Every API endpoint that receives an ID of an object, and performs any action on the object, should implement object-level authorization checks. The checks should validate that the logged-in user has permissions to perform the requested action on the requested object.

Failures in this mechanism typically lead to unauthorized information disclosure, modification, or destruction of all data.

Comparing the user ID of the current session (e.g. by extracting it from the JWT token) with the vulnerable ID parameter isn't a sufficient solution to solve Broken Object Level Authorization (BOLA). This approach could address only a small subset of cases.

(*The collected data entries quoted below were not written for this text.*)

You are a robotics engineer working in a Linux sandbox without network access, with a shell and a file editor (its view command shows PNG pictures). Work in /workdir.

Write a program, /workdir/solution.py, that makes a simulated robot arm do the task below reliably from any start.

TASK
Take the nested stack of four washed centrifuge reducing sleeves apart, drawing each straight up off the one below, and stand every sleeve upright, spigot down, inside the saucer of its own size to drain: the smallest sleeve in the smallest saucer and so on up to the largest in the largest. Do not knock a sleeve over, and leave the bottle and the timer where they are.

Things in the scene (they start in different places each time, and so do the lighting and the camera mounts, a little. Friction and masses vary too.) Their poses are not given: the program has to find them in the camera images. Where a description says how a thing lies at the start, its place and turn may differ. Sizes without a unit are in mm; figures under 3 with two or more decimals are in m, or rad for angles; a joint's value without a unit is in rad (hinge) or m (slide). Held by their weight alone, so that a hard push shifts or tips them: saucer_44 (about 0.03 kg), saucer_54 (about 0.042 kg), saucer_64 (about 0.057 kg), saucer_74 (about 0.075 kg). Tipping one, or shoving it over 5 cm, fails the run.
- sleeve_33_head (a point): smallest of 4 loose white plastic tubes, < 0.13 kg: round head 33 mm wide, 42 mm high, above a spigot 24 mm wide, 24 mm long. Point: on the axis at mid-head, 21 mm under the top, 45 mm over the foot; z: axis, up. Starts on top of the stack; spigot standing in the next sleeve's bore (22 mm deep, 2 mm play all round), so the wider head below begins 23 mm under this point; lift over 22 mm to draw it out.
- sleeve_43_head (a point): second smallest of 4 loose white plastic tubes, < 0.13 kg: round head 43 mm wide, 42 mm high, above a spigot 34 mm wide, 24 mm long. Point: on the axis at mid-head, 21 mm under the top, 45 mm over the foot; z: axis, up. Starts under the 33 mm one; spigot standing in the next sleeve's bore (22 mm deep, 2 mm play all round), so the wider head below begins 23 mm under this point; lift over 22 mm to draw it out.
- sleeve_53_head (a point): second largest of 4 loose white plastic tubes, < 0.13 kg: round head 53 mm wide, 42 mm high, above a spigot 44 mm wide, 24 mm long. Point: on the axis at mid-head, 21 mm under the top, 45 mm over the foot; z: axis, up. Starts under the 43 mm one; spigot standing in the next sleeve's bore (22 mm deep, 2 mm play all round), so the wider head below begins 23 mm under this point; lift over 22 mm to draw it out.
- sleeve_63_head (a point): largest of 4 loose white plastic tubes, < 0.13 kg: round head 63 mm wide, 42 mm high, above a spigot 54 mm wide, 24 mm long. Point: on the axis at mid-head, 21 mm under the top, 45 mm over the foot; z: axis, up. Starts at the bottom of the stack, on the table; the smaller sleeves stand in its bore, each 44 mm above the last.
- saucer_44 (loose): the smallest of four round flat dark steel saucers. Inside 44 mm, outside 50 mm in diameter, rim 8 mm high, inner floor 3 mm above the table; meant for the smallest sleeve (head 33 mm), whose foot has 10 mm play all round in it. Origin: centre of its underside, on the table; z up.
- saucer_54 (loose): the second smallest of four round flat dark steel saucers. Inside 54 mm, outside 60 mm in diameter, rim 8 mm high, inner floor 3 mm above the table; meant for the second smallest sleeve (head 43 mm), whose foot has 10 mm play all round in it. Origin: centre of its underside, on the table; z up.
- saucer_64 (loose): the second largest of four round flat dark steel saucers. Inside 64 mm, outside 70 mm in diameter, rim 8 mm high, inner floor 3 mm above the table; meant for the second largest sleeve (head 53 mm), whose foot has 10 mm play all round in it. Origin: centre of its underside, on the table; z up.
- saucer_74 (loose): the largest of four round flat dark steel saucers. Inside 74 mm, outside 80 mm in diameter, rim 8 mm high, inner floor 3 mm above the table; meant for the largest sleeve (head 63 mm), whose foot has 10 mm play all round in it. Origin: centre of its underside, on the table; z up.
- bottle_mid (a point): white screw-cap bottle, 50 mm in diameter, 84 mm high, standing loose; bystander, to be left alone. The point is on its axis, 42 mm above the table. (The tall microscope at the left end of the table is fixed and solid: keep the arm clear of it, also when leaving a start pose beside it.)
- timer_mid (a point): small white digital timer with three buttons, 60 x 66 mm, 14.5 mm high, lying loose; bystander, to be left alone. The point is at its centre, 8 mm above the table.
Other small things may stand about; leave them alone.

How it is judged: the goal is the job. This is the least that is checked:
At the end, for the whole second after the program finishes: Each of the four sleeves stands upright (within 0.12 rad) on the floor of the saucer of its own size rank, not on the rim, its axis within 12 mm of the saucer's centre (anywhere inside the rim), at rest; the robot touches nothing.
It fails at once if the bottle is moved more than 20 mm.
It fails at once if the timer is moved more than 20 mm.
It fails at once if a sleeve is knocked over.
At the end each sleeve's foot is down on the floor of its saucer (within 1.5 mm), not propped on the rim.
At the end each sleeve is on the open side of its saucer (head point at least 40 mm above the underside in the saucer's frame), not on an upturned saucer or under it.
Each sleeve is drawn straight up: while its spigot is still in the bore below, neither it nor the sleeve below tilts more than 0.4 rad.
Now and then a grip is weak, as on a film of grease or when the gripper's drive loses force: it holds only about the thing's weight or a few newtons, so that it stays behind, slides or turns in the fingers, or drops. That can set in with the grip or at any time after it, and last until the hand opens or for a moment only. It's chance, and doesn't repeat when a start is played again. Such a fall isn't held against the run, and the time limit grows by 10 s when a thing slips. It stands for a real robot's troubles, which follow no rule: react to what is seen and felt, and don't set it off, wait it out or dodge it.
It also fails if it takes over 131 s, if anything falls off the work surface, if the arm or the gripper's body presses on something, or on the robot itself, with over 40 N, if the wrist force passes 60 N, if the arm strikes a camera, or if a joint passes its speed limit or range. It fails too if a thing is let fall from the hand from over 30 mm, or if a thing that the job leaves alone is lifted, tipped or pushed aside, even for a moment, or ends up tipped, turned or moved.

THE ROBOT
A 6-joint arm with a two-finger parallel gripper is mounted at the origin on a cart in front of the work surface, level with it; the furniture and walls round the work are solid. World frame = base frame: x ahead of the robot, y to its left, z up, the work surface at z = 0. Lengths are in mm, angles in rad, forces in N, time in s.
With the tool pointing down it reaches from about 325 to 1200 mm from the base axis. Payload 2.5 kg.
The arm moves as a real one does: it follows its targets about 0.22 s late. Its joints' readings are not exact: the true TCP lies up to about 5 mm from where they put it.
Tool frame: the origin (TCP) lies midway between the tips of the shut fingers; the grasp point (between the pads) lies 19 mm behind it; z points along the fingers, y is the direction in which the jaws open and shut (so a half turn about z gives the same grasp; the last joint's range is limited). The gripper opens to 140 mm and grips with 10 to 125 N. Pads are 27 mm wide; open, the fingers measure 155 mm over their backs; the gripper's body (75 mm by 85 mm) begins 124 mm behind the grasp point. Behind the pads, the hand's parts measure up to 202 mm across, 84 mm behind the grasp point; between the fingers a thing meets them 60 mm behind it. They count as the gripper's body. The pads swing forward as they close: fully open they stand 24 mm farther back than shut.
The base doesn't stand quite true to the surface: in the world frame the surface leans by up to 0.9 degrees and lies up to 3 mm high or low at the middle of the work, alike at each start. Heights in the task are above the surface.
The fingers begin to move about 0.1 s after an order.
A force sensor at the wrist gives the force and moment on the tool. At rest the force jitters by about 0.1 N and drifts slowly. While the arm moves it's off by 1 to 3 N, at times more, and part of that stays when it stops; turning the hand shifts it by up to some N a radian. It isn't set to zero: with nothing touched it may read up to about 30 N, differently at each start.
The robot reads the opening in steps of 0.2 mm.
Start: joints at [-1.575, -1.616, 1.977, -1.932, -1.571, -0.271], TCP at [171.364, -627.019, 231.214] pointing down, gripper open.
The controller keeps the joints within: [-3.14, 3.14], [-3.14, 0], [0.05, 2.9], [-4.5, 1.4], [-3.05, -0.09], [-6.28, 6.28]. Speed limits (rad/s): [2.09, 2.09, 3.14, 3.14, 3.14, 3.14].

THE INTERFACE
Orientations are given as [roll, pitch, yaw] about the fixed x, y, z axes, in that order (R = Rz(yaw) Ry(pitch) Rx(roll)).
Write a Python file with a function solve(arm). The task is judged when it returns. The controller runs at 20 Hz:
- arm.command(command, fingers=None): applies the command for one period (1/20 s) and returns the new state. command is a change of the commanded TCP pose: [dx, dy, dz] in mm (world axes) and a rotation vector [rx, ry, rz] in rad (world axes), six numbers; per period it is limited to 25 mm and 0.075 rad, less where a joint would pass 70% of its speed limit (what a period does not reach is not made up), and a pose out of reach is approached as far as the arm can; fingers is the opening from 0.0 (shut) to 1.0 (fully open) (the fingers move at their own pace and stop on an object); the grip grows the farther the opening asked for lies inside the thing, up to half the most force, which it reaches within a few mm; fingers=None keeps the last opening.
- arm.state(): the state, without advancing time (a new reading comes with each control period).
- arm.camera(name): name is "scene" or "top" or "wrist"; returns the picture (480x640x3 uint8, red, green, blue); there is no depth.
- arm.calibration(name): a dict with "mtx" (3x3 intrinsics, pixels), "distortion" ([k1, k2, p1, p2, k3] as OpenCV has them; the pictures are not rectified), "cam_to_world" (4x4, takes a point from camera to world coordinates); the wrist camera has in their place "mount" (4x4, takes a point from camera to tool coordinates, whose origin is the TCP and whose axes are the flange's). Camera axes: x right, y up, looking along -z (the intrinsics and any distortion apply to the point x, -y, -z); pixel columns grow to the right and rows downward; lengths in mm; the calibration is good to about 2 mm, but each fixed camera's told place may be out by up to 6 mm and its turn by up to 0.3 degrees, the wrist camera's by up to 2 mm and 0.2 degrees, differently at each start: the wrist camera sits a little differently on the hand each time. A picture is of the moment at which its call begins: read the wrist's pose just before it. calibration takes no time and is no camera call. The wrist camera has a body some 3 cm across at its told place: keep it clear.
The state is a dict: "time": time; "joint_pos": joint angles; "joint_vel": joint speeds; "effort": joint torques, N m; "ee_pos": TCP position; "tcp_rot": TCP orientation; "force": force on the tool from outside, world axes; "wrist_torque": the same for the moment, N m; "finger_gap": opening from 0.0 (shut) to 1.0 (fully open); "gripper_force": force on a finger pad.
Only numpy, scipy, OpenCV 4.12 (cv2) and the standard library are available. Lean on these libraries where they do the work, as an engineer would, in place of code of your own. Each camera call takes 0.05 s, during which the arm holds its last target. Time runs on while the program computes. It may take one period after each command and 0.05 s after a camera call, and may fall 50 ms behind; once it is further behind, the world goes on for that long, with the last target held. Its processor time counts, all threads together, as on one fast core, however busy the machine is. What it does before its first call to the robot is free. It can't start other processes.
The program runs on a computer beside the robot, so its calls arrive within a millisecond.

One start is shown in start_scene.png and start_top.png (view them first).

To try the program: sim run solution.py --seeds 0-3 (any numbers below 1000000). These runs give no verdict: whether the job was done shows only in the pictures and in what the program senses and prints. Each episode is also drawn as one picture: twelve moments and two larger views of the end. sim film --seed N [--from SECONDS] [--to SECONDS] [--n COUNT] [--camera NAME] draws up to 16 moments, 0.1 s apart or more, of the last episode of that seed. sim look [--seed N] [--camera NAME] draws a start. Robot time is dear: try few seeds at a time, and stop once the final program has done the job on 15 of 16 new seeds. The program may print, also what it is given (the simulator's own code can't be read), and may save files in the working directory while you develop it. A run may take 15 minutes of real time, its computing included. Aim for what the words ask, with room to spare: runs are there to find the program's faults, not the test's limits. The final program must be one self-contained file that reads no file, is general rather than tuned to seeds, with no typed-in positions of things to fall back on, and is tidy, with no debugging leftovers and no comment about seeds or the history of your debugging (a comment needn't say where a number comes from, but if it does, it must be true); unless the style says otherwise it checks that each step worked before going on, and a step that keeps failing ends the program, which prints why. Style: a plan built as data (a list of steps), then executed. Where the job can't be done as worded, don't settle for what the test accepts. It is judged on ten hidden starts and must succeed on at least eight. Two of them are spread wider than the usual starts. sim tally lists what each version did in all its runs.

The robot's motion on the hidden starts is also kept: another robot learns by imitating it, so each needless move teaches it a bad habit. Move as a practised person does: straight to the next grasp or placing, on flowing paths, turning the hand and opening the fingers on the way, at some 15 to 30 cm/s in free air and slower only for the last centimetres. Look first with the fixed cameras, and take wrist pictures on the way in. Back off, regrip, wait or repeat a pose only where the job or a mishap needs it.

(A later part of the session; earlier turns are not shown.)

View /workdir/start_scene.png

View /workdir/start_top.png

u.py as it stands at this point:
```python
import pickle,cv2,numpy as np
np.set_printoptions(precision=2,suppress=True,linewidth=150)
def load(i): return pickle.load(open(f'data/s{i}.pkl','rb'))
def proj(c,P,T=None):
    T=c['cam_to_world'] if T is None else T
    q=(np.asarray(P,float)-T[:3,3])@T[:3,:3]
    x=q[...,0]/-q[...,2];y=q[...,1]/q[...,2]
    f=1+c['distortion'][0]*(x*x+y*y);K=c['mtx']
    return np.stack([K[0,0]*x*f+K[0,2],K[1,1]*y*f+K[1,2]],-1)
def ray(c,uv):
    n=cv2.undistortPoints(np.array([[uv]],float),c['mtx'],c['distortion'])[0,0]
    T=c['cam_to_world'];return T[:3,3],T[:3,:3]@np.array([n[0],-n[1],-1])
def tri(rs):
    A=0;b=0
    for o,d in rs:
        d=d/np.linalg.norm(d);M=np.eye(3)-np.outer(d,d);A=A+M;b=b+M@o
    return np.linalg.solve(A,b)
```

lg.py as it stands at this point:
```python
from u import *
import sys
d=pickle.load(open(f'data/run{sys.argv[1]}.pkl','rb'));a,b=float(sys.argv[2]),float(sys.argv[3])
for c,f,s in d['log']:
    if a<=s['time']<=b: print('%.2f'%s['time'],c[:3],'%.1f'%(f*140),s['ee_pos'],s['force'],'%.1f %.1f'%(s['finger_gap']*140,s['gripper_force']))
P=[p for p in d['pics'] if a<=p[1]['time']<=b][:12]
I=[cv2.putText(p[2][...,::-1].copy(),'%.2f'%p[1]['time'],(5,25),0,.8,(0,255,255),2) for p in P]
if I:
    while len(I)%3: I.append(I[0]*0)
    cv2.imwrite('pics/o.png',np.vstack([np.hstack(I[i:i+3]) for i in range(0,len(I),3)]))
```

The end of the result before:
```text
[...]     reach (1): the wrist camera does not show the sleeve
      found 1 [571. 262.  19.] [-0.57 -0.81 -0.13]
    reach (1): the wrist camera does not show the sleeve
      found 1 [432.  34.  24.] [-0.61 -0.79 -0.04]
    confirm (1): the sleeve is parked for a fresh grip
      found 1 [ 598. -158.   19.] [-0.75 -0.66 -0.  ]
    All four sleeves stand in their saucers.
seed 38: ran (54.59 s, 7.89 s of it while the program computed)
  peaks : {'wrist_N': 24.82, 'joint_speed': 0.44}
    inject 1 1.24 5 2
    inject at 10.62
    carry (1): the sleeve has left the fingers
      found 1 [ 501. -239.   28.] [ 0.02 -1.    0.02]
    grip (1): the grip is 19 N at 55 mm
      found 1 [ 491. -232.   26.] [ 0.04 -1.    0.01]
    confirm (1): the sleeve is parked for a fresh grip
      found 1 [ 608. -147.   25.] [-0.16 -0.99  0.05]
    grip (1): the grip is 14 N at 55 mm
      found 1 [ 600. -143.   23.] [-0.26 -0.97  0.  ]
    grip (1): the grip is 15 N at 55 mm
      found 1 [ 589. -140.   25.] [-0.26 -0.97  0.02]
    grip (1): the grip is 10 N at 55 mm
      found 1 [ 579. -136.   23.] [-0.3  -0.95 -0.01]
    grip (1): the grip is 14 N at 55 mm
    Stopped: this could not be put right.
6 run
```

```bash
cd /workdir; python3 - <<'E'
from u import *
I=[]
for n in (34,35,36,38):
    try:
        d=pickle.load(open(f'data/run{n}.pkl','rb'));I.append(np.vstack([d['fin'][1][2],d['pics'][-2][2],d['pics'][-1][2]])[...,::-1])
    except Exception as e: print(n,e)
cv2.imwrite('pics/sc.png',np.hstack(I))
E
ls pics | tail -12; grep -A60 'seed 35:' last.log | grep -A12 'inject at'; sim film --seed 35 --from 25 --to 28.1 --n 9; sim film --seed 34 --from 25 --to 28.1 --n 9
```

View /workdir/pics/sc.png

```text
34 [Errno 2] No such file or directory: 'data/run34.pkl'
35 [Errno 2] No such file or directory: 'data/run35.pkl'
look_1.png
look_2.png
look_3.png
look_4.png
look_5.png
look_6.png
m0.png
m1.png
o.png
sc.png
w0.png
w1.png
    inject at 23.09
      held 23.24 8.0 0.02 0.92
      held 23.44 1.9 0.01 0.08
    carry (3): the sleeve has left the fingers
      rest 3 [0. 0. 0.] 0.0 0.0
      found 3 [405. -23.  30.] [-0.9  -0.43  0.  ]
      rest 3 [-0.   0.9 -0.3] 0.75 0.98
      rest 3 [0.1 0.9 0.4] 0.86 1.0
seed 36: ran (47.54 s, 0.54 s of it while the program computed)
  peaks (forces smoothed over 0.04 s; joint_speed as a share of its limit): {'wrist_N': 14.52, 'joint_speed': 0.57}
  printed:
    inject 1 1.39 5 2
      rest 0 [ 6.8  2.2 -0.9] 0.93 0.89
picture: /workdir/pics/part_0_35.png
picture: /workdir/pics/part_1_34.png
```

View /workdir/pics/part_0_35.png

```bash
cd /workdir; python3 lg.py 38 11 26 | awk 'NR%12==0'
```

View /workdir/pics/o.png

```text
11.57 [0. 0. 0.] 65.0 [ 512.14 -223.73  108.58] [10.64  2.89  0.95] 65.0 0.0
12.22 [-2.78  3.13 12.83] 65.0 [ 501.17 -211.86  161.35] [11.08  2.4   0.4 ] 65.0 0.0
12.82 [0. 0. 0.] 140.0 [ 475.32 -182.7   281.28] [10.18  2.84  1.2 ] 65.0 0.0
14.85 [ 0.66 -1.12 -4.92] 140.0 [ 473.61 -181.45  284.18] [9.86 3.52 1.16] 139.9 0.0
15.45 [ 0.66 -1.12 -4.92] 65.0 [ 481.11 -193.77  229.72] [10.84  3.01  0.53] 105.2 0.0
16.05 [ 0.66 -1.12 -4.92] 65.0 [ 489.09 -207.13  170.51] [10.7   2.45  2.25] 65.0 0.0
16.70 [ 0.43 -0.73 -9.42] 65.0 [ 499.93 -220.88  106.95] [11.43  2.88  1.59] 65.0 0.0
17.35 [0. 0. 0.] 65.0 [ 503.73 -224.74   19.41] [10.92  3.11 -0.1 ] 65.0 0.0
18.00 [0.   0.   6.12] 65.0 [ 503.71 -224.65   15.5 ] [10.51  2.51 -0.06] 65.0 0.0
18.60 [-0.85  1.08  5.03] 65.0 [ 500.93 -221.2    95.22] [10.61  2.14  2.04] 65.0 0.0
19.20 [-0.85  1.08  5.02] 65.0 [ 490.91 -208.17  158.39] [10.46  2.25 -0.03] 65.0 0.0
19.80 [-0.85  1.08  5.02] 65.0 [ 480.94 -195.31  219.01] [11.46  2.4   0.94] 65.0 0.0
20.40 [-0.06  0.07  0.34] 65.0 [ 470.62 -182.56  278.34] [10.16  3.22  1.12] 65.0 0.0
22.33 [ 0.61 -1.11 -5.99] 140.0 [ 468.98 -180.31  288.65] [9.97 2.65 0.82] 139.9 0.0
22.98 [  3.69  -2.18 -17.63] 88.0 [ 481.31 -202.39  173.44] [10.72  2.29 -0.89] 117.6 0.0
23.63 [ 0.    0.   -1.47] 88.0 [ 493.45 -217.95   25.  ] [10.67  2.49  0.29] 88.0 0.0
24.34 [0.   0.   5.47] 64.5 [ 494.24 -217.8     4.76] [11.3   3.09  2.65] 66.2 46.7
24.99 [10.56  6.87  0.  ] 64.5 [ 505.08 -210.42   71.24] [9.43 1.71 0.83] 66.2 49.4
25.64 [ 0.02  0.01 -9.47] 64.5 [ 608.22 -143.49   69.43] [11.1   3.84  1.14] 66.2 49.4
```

In the case of BOLA, it's by design that the user will have access to the vulnerable API endpoint/function. The violation happens at the object level, by manipulating the ID. If an attacker manages to access an API endpoint/function they should not have access to - this is a case of Broken Function Level Authorization (BFLA) rather than BOLA.

Example Attack Scenarios

Scenario #1

An e-commerce platform for online stores (shops) provides a listing page with the revenue charts for their hosted shops. Inspecting the browser requests, an attacker can identify the API endpoints used as a data source for those charts and their pattern: /shops/{shopName}/revenue_data.json. Using another API endpoint, the attacker can get the list of all hosted shop names. With a simple script to manipulate the names in the list, replacing {shopName} in the URL, the attacker gains access to the sales data of thousands of e-commerce stores.

Scenario #2

An automobile manufacturer has enabled remote control of its vehicles via a mobile API for communication with the driver's mobile phone. The API enables the driver to remotely start and stop the engine and lock and unlock the doors. As part of this flow, the user sends the Vehicle Identification Number (VIN) to the API. The API fails to validate that the VIN represents a vehicle that belongs to the logged in user, which leads to a BOLA vulnerability. An attacker can access vehicles that don't belong to him.

Scenario #3

An online document storage service allows users to view, edit, store and delete their documents. When a user's document is deleted, a GraphQL mutation with the document ID is sent to the API.

POST /graphql
{
  "operationName":"deleteReports",
  "variables":{
    "reportKeys":["<DOCUMENT_ID>"]
  },
  "query":"mutation deleteReports($siteId: ID!, $reportKeys: [String]!) {
    {
      deleteReports(reportKeys: $reportKeys)
    }
  }"
}

Since the document with the given ID is deleted without any further permission checks, a user may be able to delete another user's document.

How To Prevent

  • Implement a proper authorization mechanism that relies on the user policies and hierarchy.
  • Use the authorization mechanism to check if the logged-in user has access to perform the requested action on the record in every function that uses an input from the client to access a record in the database.
  • Prefer the use of random and unpredictable values as GUIDs for records' IDs.
  • Write tests to evaluate the vulnerability of the authorization mechanism. Do not deploy changes that make the tests fail.